The NBA dunk competition has been one of the more controversial and contested aspects of All-Star Weekend over the last five years, and for good reason. The competition has been unable to attract the marquee name players to participate, thus letting down a large deal of mainstream fans. We did a little digging and found one reason you may enjoy watching the contest a bit more this weekend.
If you weren’t a fan of Toronto Raptors guard Terrence Ross, you definitely should be come Saturday night. Ross will be using his entrance in the Sprite Slam Dunk contest as one part of his three-part fundraising campaign in partnership with “Dunk Cancer” and its month-long initiative, ”Dunk Cancer Month,” during the NBA’s All-Star Weekend.
According to the NBA:
Ross has committed to help raise money to benefit the Children’s Cancer Association and his high school back home, Jefferson High, in Portland, Ore.
“Ever since I was in about the third grade, my mom has run an out-of-home day care service,” Ross said. “So there were always kids around. One of the kids that she took care of had cancer. We were close to the family and were always around each other so it hit home for us. That’s the main reason I’ve chosen to support “Dunk Cancer” and “Dunk Cancer Month.”
Ross kicks off the first leg of the campaign on Thursday as he’ll host a 72-hour, Twitter-based online fundraiser from his @T_DotFlight31 twitter handle. Using the #dunkcancer hash tag, he will encourage Twitter users to support “Dunk Cancer Month” by purchasing “Dunk Cancer” merchandise (T-shirts, hoodies etc.) at dunkcancer.com.

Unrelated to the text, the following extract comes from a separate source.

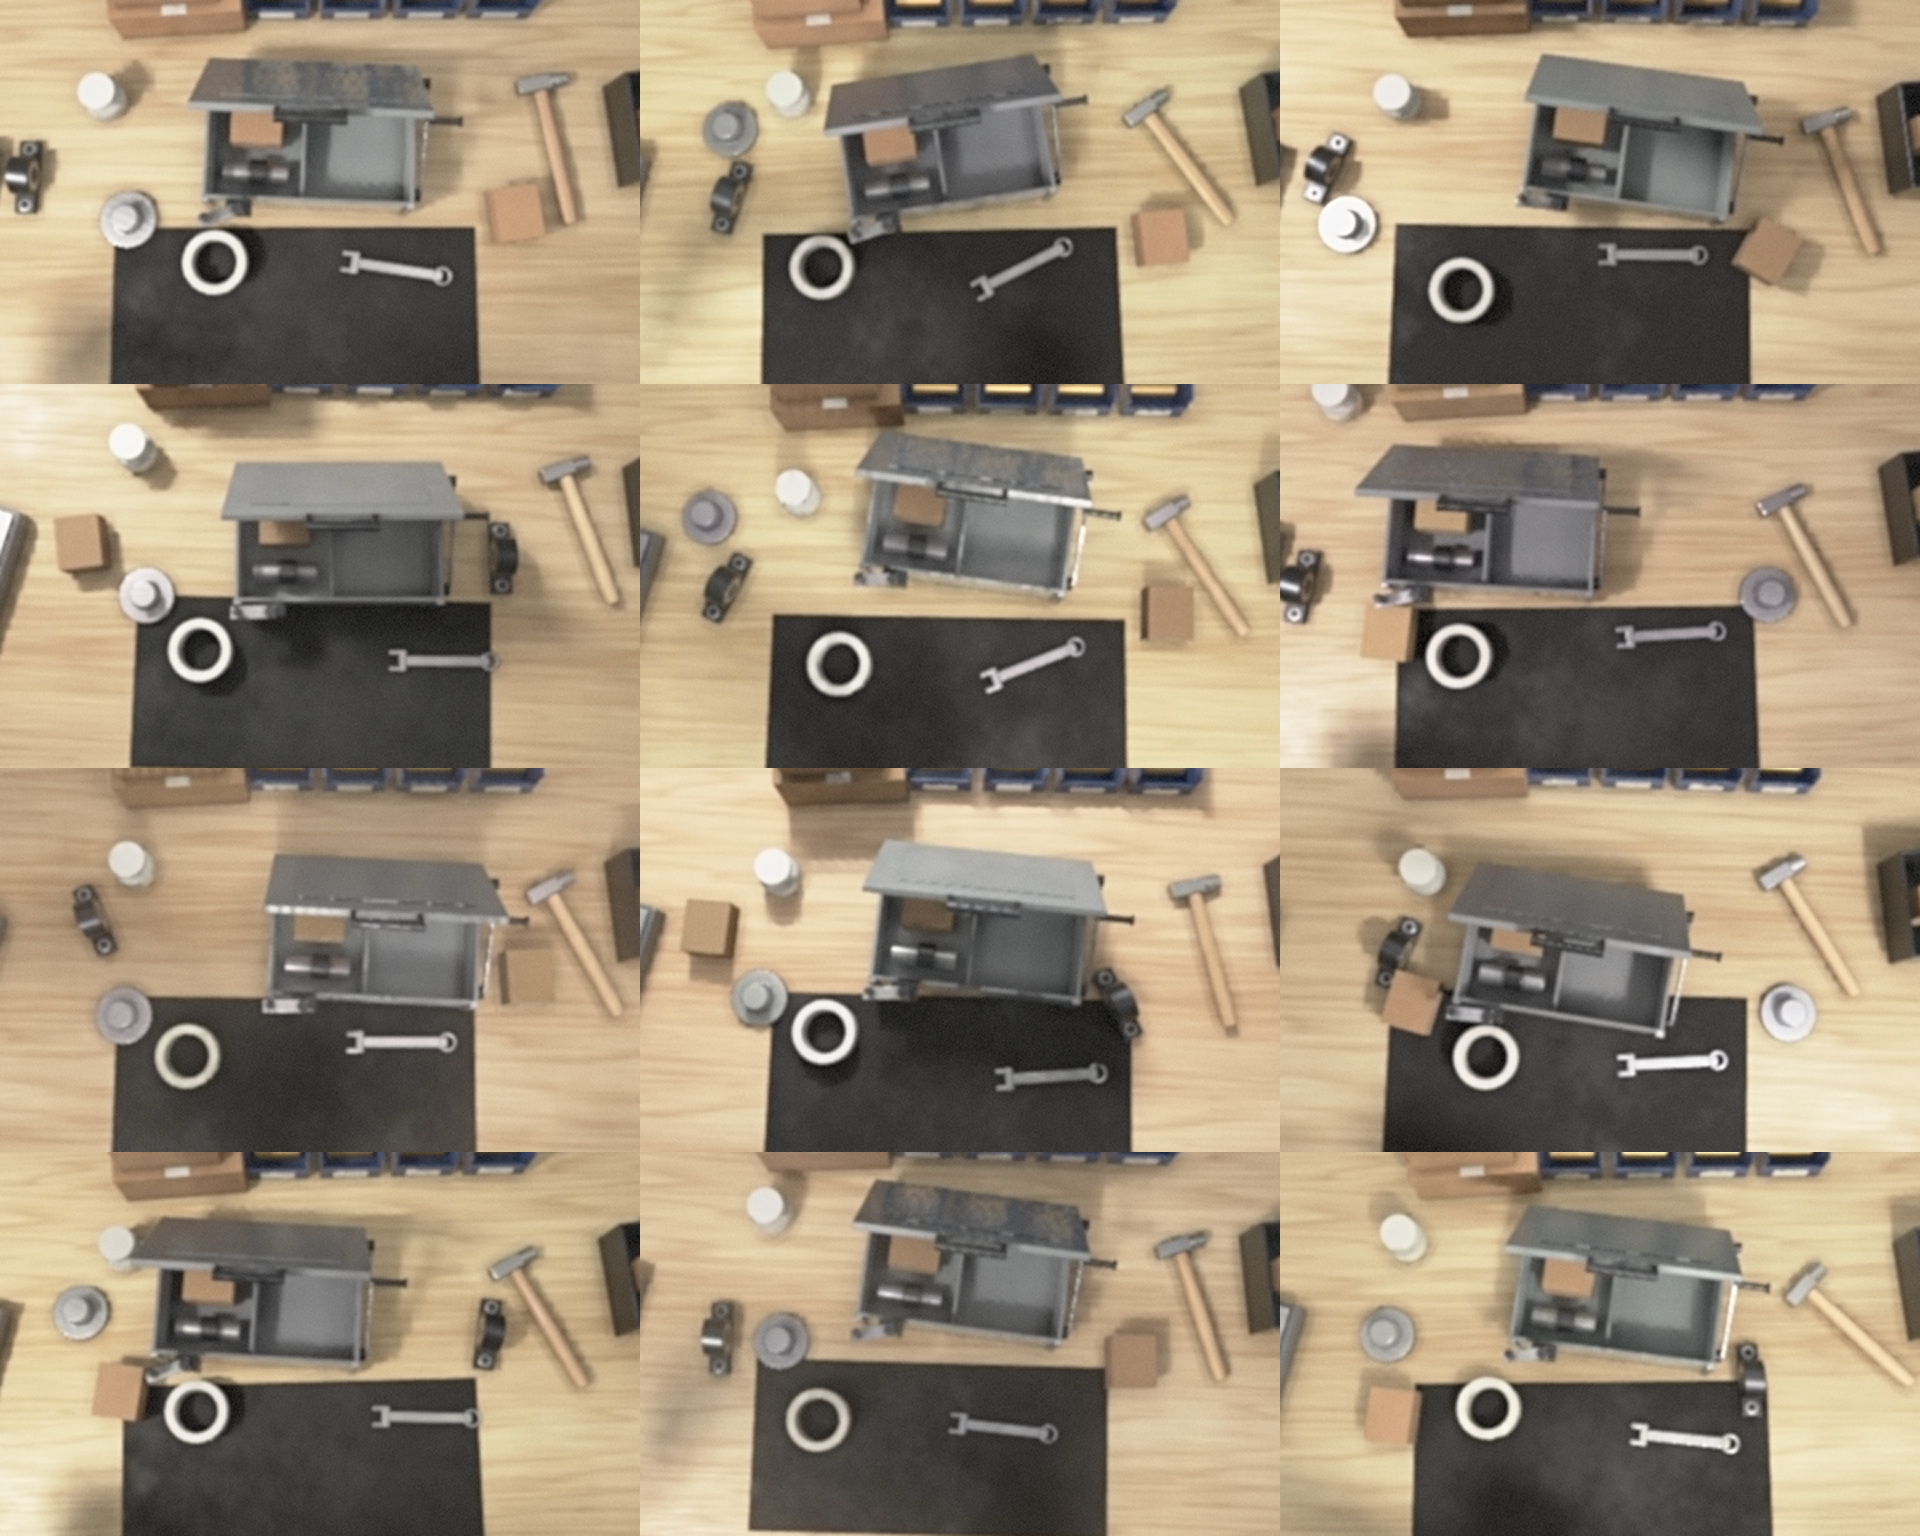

During Saturday night’s slam dunk contest, Ross will donate $2,000 to “Dunk Cancer” for every round he advances in the three-round slam-dunk competition.
I’m glad the NBA picked up on this story and got it out there, the entire NBA needs more stories like this, not just on All-Star Weekend. Ross’ good deeds don’t end when he leaves Houston on Sunday.
After the All-Star break, Ross, the eighth overall pick last June, will turn his attention to his old high school in Portland. As the Raptors are playing the Washington Wizards next Tuesday, Jefferson High will be taking on Benson High. Ross will donate $500 for each dunk a Jefferson player slams home, up to $2,000. The money will go to support the school’s athletic program.